Amerikan basketbolunda nesil çatışması

Özellikle basketbol gibi küçük bir alanda oynanan takım sporlarının yüksek skorlara ulaşması bir yana konulursa, onları en cazip kılan unsur, dünyayı etkisi altına alan akımlara hızlıca ayak uydurması ve onlara bir ayna görevi görmesidir. Bu trendler teknolojiden tutun, takım psikolojisine, antrenman tekniklerinden, maç yayınlarına kadar her alanda kendini gösterir.
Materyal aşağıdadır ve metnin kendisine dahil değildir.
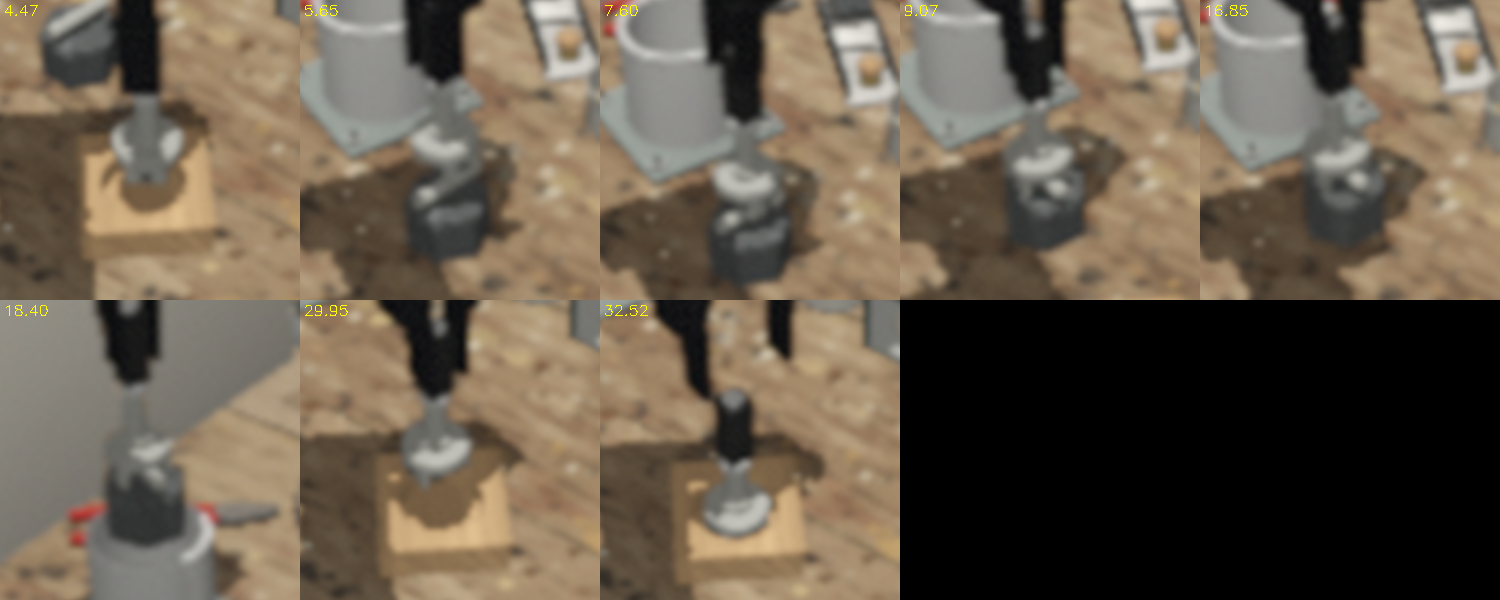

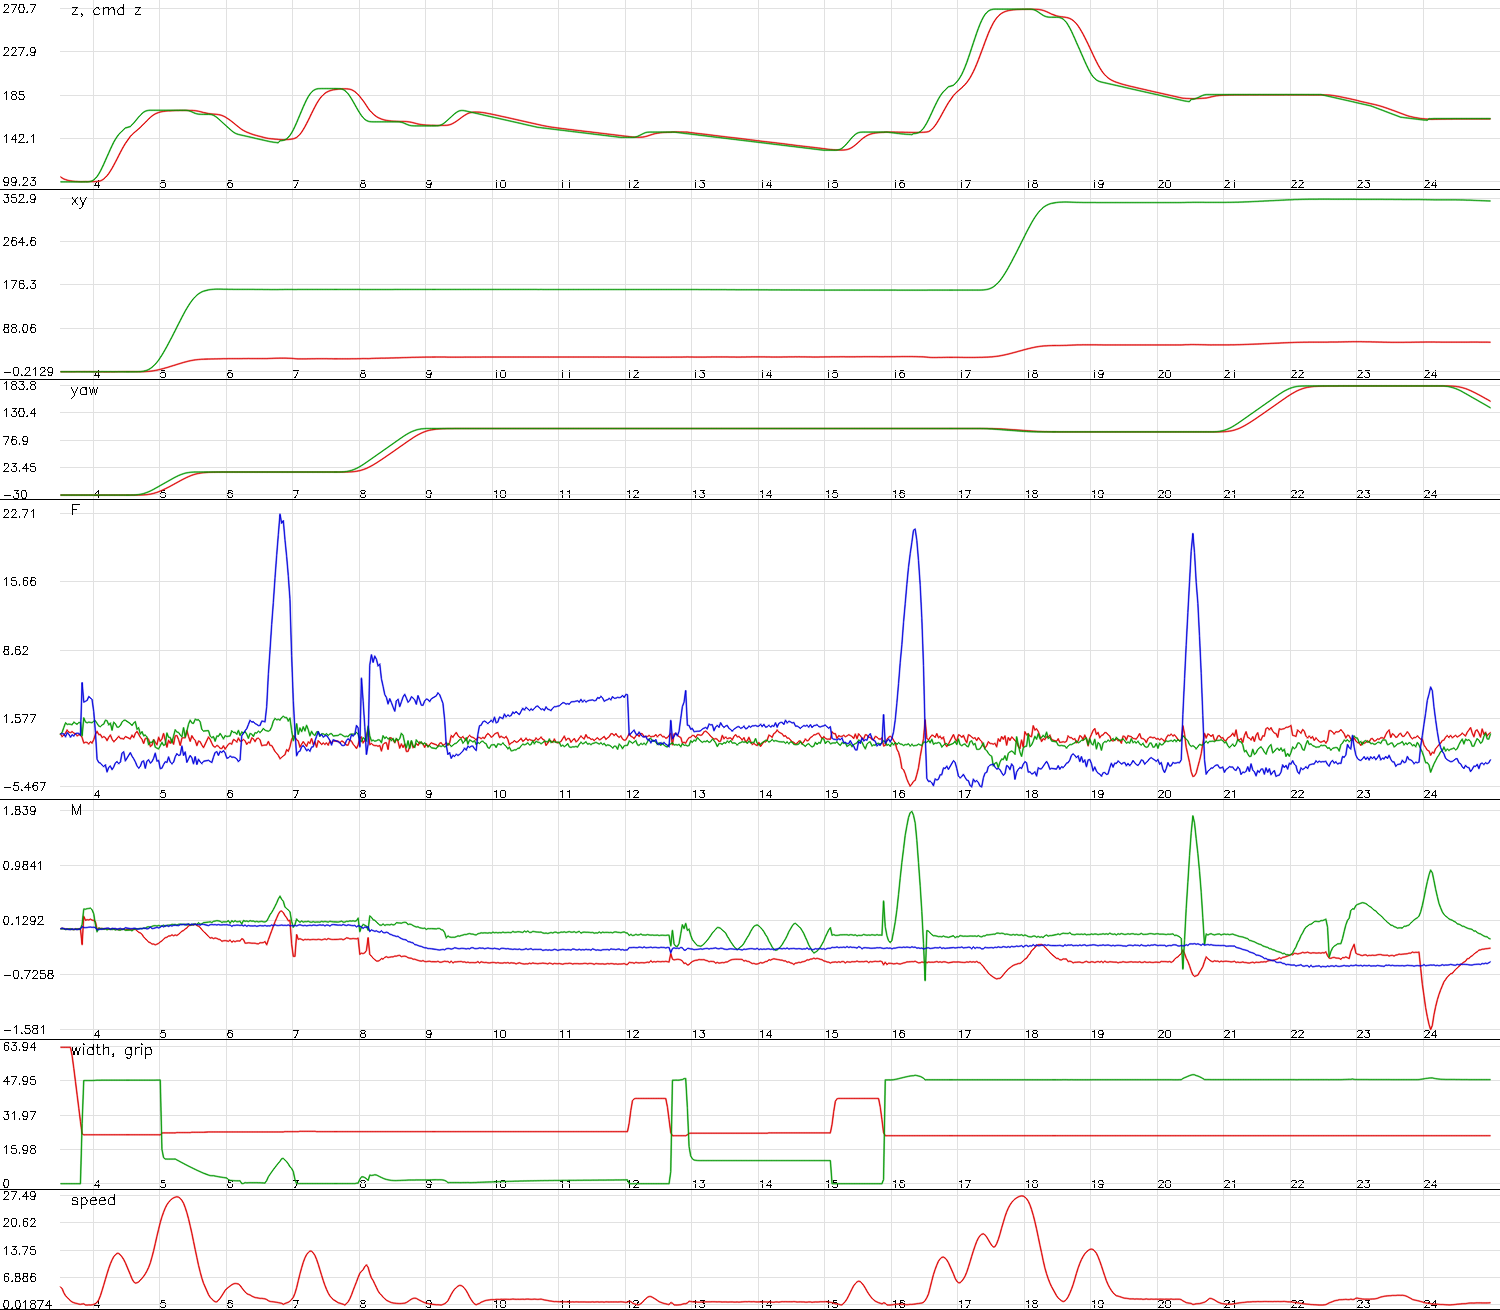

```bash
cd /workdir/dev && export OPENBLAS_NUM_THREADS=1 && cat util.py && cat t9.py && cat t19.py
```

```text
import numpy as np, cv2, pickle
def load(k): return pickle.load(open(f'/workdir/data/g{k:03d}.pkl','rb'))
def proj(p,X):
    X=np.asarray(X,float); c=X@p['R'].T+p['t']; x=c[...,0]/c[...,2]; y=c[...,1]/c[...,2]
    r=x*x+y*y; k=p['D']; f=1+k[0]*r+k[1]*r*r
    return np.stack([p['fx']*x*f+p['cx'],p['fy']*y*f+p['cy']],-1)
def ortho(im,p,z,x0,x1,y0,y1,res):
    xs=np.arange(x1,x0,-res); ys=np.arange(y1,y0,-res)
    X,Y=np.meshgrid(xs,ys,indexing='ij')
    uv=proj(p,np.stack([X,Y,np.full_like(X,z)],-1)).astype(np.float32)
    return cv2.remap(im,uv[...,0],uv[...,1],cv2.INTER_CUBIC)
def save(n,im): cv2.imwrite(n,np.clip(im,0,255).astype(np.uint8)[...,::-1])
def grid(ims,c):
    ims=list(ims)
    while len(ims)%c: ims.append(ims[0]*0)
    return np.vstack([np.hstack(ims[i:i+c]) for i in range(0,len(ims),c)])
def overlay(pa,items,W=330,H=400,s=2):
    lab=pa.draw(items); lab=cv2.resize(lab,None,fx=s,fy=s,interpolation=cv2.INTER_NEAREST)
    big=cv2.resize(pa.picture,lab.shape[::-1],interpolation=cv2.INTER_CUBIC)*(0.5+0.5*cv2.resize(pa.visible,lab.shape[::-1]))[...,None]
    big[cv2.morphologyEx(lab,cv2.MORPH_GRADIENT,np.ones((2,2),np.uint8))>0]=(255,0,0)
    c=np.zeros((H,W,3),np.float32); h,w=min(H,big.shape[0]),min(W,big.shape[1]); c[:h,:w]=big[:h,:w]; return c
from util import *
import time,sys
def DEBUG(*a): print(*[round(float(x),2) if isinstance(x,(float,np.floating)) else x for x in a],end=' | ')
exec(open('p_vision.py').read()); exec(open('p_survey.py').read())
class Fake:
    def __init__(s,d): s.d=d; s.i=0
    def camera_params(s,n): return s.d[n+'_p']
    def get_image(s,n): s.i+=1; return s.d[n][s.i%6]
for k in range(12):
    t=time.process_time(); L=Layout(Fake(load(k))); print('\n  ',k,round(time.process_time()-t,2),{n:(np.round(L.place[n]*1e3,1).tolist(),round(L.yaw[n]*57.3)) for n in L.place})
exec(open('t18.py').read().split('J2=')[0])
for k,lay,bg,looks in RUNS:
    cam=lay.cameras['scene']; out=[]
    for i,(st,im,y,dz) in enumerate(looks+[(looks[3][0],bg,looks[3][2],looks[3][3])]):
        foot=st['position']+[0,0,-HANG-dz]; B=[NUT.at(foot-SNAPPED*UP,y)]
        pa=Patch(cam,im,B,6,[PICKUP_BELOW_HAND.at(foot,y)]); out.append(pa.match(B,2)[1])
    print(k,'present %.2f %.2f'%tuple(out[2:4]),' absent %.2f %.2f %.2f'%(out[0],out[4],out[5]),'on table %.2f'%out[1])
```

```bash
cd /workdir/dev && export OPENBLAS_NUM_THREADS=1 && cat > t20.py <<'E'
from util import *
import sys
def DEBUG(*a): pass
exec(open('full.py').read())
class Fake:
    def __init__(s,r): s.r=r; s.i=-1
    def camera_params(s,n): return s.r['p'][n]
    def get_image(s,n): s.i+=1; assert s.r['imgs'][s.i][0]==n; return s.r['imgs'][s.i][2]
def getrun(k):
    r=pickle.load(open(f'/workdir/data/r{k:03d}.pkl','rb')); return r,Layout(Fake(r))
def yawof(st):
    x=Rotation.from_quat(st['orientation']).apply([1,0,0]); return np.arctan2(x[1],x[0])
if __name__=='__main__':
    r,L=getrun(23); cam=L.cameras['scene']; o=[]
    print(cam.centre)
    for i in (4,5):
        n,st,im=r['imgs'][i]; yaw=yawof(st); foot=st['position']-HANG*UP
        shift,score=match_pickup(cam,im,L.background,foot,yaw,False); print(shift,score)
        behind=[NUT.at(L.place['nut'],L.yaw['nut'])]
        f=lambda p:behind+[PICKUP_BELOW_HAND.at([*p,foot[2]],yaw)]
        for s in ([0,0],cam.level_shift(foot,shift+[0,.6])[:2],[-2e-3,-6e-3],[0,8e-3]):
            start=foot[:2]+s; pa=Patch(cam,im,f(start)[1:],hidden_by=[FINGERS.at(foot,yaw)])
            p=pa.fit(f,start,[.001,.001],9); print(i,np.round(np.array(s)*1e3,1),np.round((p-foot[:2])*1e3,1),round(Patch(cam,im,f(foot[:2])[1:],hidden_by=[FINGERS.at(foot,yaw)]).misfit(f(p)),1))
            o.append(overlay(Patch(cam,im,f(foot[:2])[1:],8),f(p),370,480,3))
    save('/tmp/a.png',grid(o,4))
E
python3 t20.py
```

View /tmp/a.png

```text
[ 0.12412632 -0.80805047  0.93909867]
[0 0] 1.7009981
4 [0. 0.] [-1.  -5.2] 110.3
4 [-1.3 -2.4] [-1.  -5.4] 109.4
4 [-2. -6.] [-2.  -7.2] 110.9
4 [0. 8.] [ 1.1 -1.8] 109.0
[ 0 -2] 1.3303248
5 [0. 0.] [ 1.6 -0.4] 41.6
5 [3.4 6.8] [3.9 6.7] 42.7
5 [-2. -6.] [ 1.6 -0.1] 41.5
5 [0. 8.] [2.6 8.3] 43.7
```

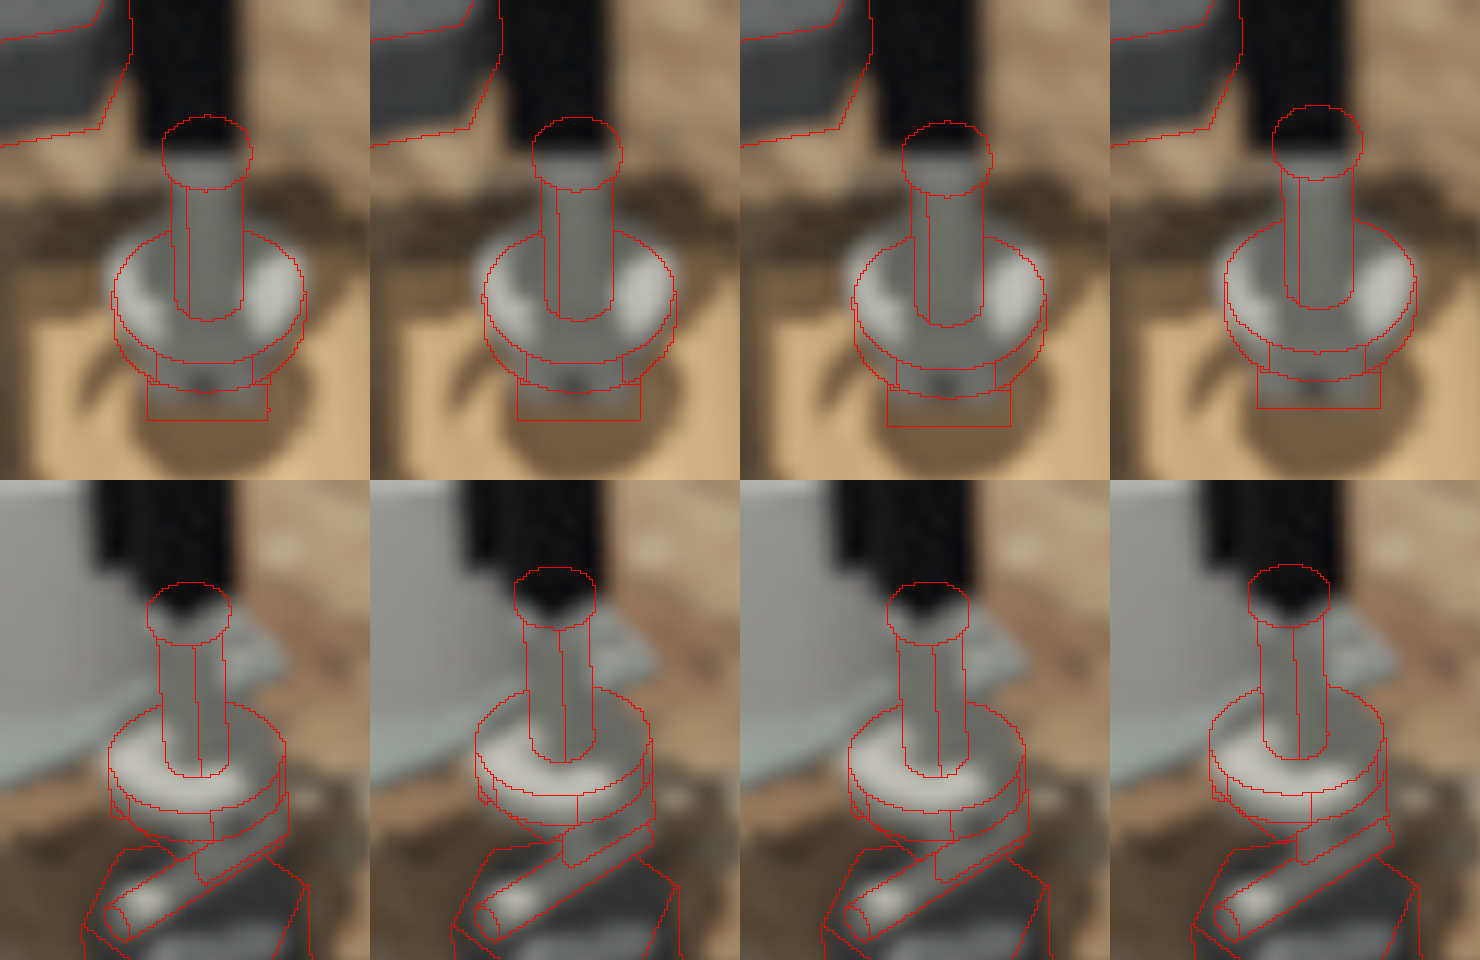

Ve bu trendlerin çağımızın basketboluna yansımasını tam olarak anlamak için geçmişteki akımlarla karşılaştırılmaları elzemdir.

Spor
9 Mart 2016 Çarşamba

İgal ERS

 

Bu hafta, modern Amerikan basketbol tarihinin en başarılı normal sezonlarını yaşayan iki takımını, 1995-1996 sezonunu 72 galibiyetle bitiren efsanevi Michael Jordan’ın Chicago Bulls’u ile 2015-2016 sezonunun rekor yolunda giden Stephen Curry’li Golden State Warriors’ını, bir-iki yönüyle karşılaştırarak bazı çıkarımlar yapmak istiyorum.  

Öncelikle basit istatistiklerle başlayalım: Bu sezon Golden State Warriors 115 sayı ortalamayla oynuyorken, 95-96’nın Chicago Bulls’unun 105’e yakın bir sayı ortalamasıyla oynamış olduğunu görüyoruz. Bunun yanında Golden State, rakiplerine 104 sayı izni verirken, Chicago ise rakiplerini sadece 95 sayıda tutuyordu. Ayrıca içinde bulunduğumuz sezonda genel lig ortalaması 102 sayıyken, 95-96 sezonunda bu rakam 99,5 idi.

Öncelikle ortalama sayı artışından anladığımız gibi ligin kendisinin daha hücumsever bir hale geldiğini hemen söyleyebiliriz. Temponun artmış olduğu ve ligin tamamının hücumda gelişim göstermiş olduğu artık yadsınamaz bir gerçek. Bunun yanında (ortalamadan beş sayıya yakın daha az yiyerek) Chicago’yu başarıya götüren yolun savunmadan geçtiğini ancak (ortalamanın on sayı üzerine yakın daha fazla atarak) Golden State’in başarısının ise hücumdan geçtiğini görüyoruz. Demek ki artık Amerikan basketbol kültürünün liderliğinin tabir-i caizse ‘kemik kıran’ bir moddan, daha tempolu, daha akıcı ve skorlu bir moda geçtiği çıkarımını yapabiliriz.

Gelelim saha içi lider karşılaştırmasına. Olaya imaj açısından yaklaşırsak, Michael Jordan antrenmanda maç yaparken kendi takım arkadaşlarıyla yumruk yumruğa girecek kadar rekabetçi bir portre çizerken, Stephen Curry’i saf yeteneklerini ve eğlenceyi ön plana çıkaran, takıma agresif bir şekilde önderlik yapmayan, daha sakin bir çizgide görüyoruz. Bu da liderlerin takım felsefelerini yansıtan semboller oldukları göz önüne alınırsa, bu iki takımın arasındaki inanılılan değerlerin farklılığını göz önüne sermekte.

Basketboldaki bu kültürel devrimin ve bu lider karakterlerin değişimi size bir şeyi anımsatmıyor mu? Eğer iş dünyasını yakından takip ediyorsanız, sürekli olarak Generation Y (Y nesli) lafını sürekli olarak içinde bulunduğu birçok araştırma ve yazıyla karşılaşmışsınızdır. Bir önceki nesle göre (X nesli), çalıştığı işten zevk almak isteyen, rekabetin değil, ortak çalışmanın daha verimli olduğunu düşünen bu jenerasyon artık iş dünyasını temelden değiştiriyor. Peki, o zaman böyle bir neslin tüketicisi olduğu bir ligin, kültürel liderlerinin de onlar gibi olması kaçınılmaz değil midir?

İşte yazının başında bahsettiğim gibi, sporların sahip olduğu ayna görevi tam da burada kendini belli etmektedir. Golden State Warriors da dünyadaki bu değişimin rüzgârını arkasına alarak kendini lider konuma almıştır. Bu yüzden demek isterim ki eğer dünyanın nereye gittiğini anlamak istiyorsanız, basketbol kortuna bakın. Size düşündüğünüzden fazlasını verecektir buna emin olabilirsiniz.